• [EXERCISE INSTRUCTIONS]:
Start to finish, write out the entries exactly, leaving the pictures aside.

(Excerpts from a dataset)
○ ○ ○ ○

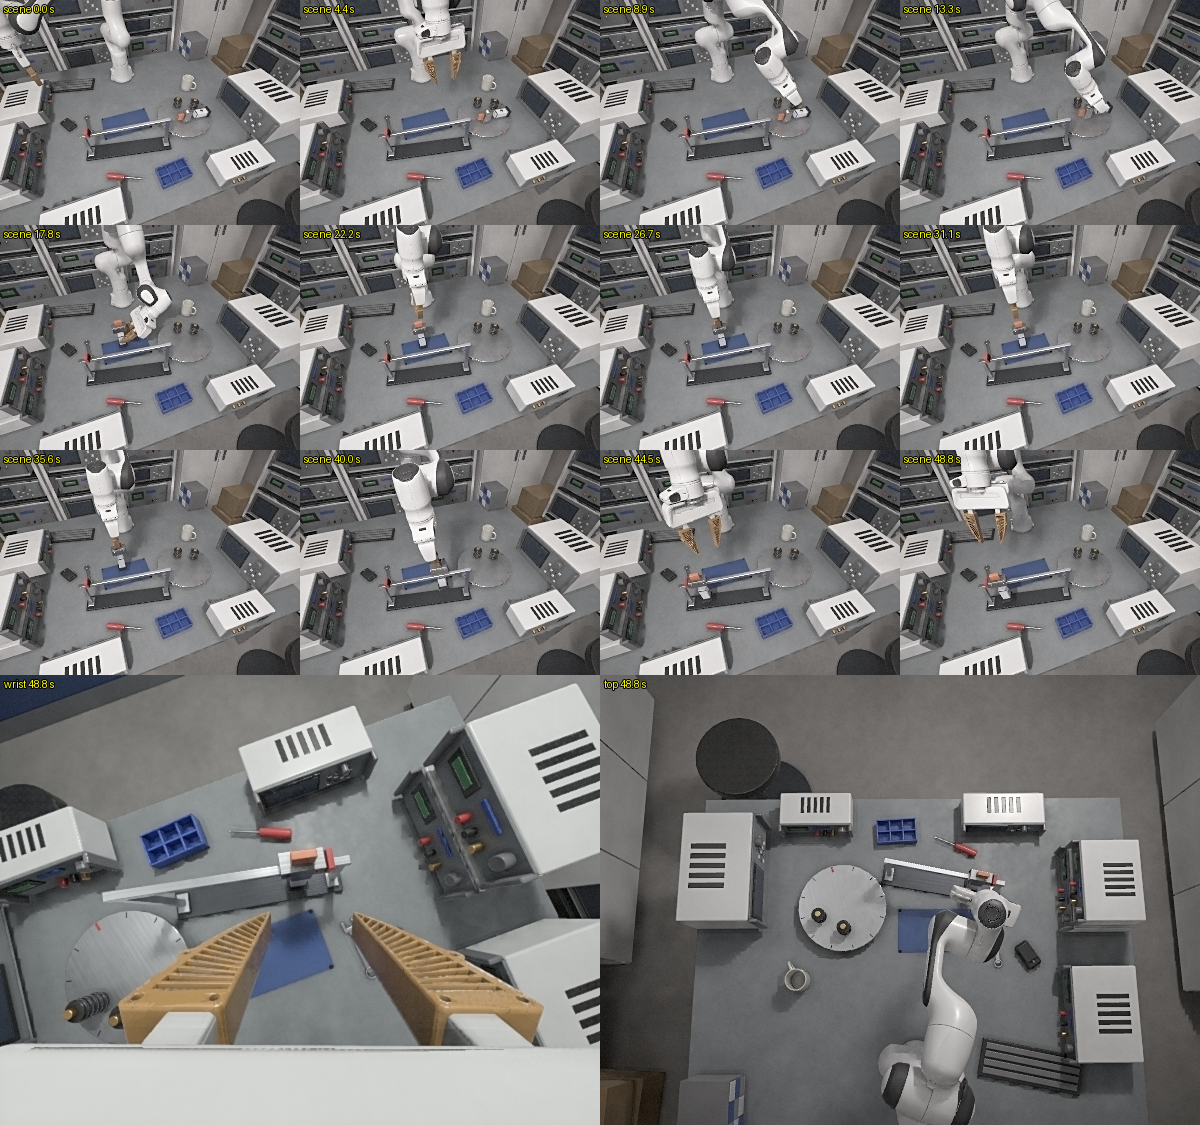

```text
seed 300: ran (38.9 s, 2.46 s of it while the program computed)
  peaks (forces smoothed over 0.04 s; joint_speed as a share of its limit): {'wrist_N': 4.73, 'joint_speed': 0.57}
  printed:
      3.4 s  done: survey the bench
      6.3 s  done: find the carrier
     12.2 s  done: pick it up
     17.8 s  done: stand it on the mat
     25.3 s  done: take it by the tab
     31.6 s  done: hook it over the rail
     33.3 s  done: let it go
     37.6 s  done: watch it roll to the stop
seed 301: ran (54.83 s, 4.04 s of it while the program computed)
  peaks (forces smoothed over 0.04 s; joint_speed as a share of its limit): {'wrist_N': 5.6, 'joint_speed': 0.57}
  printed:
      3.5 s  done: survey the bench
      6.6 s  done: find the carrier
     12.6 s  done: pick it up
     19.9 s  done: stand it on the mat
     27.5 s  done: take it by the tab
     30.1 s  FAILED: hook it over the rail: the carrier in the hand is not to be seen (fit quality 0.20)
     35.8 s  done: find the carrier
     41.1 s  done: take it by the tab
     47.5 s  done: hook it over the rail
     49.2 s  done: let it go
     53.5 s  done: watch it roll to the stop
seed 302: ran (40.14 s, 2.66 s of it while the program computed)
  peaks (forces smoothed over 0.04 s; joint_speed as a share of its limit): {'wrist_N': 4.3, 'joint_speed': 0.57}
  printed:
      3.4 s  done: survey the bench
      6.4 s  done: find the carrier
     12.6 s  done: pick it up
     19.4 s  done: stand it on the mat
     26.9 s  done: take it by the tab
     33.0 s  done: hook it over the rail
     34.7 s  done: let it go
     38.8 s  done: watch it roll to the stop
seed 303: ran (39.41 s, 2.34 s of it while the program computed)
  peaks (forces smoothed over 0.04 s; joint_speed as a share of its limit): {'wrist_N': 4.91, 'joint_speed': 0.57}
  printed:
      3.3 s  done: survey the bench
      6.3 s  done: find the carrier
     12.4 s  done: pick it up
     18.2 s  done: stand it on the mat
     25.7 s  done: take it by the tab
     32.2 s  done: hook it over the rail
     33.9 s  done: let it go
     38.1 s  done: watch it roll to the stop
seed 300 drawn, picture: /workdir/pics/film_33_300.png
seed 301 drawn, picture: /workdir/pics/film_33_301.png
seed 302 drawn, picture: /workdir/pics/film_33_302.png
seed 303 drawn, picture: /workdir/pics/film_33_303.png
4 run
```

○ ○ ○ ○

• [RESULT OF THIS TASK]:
```text
seed 300: ran (38.9 s, 2.46 s of it while the program computed)
  peaks (forces smoothed over 0.04 s; joint_speed as a share of its limit): {'wrist_N': 4.73, 'joint_speed': 0.57}
  printed:
      3.4 s  done: survey the bench
      6.3 s  done: find the carrier
     12.2 s  done: pick it up
     17.8 s  done: stand it on the mat
     25.3 s  done: take it by the tab
     31.6 s  done: hook it over the rail
     33.3 s  done: let it go
     37.6 s  done: watch it roll to the stop
seed 301: ran (54.83 s, 4.04 s of it while the program computed)
  peaks (forces smoothed over 0.04 s; joint_speed as a share of its limit): {'wrist_N': 5.6, 'joint_speed': 0.57}
  printed:
      3.5 s  done: survey the bench
      6.6 s  done: find the carrier
     12.6 s  done: pick it up
     19.9 s  done: stand it on the mat
     27.5 s  done: take it by the tab
     30.1 s  FAILED: hook it over the rail: the carrier in the hand is not to be seen (fit quality 0.20)
     35.8 s  done: find the carrier
     41.1 s  done: take it by the tab
     47.5 s  done: hook it over the rail
     49.2 s  done: let it go
     53.5 s  done: watch it roll to the stop
seed 302: ran (40.14 s, 2.66 s of it while the program computed)
  peaks (forces smoothed over 0.04 s; joint_speed as a share of its limit): {'wrist_N': 4.3, 'joint_speed': 0.57}
  printed:
      3.4 s  done: survey the bench
      6.4 s  done: find the carrier
     12.6 s  done: pick it up
     19.4 s  done: stand it on the mat
     26.9 s  done: take it by the tab
     33.0 s  done: hook it over the rail
     34.7 s  done: let it go
     38.8 s  done: watch it roll to the stop
seed 303: ran (39.41 s, 2.34 s of it while the program computed)
  peaks (forces smoothed over 0.04 s; joint_speed as a share of its limit): {'wrist_N': 4.91, 'joint_speed': 0.57}
  printed:
      3.3 s  done: survey the bench
      6.3 s  done: find the carrier
     12.4 s  done: pick it up
     18.2 s  done: stand it on the mat
     25.7 s  done: take it by the tab
     32.2 s  done: hook it over the rail
     33.9 s  done: let it go
     38.1 s  done: watch it roll to the stop
seed 300 drawn, picture: /workdir/pics/film_33_300.png
seed 301 drawn, picture: /workdir/pics/film_33_301.png
seed 302 drawn, picture: /workdir/pics/film_33_302.png
seed 303 drawn, picture: /workdir/pics/film_33_303.png
4 run
```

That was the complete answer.